Thank you for returning once again for another sip of Goatwater. (Don’t worry, I won’t tell) but do please spread the word. If this is your first time, Welcome.  I encourage you to start at the beginning. This is the 4th page of Goatwater and there’s much more to come.

I have my hand in several different projects right now that support and intersect with each other. In addition to painting and writing Goatwater, for the internet and print, I’m compiling a collection of short stories/vignettes (Goatwater was actually inspired by a short story I wrote several  months ago.  More on that in weeks to come) and a book of essays on creativity and related matters.  A word about the essays: I’ve been a teaching artist (creative writing with an emphasis on poetry) in New York City for nearly ten years, first with children and teenagers and now solely with senior citizens. The aim of this book is to pull together and clarify what I’ve learned (so far) about creativity from my students as well as what I’ve learned from creating all kinds of art myself. I’ll be including rough excerpts, here, and things I’m thinking about in relationship to these essays, now and again.

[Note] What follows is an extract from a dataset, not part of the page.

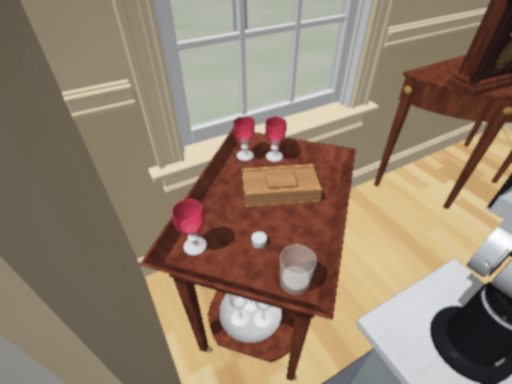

I am still working on making Goatwater a weekly webcomic, so stay tuned for that, but you can count on a new page being available every other Tuesday.  Write to me at bassacards(at)yahoo.com with any questions or comments.

                                                        
                                                        What We've Buried
                                                                
I did not grow up reading comic books. Later in life I came to appreciate the freedom of imagination that the graphic narrative form could offer someone like me, a painter and a writer who wants to show and tell stories.  My interest in telling stories this way came to me the same way that interests I don’t know I have bring themselves to my awareness – through the act of regularly creating both literary and visual art even when I don't have a single idea or direction, just a compulsive curiosity about life within life (and without life) as experienced in the funky, (un)familiar underside-locales of this here world.  Pushing for more access to our greater imaginations, even when it first responds by giving back to us very little or even nothing at all, will eventually open itself up to yield more of its vast, enigmatic nature which can compel us to excavate that cast of characters willing to help us tell those stories that we’ve buried - in the name of civilization - in any way imaginable. 

 
What We've Buried
 by Tiffany Osedra Miller 
 Copyright 2011
 all rights reserved.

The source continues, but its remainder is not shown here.